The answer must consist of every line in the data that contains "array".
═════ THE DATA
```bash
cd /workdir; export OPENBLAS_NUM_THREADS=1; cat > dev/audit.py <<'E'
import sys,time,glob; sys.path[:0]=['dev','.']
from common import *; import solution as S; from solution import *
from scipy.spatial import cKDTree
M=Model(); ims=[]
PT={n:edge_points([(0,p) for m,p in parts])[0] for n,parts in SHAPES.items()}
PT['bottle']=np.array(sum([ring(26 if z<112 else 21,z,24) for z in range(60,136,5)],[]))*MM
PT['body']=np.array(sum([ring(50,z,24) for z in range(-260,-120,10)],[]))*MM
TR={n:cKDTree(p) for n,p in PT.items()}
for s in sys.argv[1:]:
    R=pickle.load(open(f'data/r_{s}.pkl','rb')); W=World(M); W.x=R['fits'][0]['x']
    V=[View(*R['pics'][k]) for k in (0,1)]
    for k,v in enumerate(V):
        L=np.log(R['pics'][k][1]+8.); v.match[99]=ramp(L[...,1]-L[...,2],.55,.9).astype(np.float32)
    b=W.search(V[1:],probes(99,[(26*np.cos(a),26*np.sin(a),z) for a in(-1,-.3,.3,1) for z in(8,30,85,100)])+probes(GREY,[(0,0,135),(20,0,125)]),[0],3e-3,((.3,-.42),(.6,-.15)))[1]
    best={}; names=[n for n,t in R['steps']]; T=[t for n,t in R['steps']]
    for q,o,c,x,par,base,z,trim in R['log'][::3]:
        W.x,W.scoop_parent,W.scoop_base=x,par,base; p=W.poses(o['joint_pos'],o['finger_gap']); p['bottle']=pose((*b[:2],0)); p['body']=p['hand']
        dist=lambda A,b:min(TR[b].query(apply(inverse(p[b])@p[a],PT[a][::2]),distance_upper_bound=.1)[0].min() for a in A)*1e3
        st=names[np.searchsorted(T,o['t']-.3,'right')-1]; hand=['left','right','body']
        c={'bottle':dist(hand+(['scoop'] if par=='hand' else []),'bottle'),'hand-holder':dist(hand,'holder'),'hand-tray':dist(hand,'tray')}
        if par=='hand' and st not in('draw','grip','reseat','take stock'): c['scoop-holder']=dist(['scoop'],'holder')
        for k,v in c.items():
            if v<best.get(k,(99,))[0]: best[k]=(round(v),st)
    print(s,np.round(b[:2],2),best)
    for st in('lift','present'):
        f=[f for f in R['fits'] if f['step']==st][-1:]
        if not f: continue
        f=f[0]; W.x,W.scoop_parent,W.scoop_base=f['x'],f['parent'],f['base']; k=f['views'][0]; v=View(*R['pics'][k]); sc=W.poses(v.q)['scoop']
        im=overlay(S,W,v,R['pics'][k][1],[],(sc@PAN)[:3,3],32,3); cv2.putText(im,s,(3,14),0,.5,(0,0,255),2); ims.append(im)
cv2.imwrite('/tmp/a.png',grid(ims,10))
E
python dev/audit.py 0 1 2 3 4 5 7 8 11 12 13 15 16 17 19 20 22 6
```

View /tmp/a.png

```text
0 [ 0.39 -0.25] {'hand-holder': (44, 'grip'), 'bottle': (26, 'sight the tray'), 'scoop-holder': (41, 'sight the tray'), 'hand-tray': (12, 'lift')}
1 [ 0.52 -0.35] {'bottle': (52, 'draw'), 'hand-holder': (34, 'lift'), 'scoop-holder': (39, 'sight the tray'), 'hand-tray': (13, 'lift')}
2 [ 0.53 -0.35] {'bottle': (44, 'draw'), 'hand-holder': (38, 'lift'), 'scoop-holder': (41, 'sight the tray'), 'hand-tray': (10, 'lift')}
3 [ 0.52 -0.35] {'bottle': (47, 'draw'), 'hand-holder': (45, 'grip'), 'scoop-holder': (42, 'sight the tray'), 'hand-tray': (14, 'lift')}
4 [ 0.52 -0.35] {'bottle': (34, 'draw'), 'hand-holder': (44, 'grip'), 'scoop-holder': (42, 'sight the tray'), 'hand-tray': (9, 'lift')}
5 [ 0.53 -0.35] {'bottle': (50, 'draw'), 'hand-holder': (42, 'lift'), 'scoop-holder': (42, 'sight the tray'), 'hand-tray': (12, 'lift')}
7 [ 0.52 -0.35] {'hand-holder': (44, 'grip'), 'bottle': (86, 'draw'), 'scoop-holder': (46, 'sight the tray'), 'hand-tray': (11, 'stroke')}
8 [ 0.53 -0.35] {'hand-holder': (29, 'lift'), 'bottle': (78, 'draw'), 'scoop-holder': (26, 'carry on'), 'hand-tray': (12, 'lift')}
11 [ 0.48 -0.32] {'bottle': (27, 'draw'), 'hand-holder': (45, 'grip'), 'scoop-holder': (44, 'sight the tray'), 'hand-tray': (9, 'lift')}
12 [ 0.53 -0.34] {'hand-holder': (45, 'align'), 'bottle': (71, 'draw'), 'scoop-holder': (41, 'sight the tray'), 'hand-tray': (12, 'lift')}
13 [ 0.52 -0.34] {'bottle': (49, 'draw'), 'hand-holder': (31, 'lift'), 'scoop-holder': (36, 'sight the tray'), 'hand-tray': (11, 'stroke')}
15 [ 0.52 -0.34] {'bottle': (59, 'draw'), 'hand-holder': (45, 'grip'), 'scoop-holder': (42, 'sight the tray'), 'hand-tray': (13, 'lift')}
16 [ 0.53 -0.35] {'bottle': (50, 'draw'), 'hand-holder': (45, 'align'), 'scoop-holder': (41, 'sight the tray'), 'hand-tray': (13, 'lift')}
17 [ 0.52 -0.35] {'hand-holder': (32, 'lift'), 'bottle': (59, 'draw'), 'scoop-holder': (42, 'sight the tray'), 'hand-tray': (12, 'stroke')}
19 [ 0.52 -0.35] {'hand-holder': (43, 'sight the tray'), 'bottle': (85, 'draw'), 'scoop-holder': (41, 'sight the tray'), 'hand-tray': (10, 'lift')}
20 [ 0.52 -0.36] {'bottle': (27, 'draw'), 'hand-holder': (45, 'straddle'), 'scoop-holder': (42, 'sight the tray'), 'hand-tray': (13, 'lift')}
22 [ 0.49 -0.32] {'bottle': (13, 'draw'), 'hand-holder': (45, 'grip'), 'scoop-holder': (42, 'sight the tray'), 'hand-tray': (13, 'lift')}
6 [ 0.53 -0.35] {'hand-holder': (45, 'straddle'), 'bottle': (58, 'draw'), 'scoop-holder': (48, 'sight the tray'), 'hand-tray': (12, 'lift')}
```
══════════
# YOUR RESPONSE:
PT['bottle']=np.array(sum([ring(26 if z<112 else 21,z,24) for z in range(60,136,5)],[]))*MM
PT['body']=np.array(sum([ring(50,z,24) for z in range(-260,-120,10)],[]))*MM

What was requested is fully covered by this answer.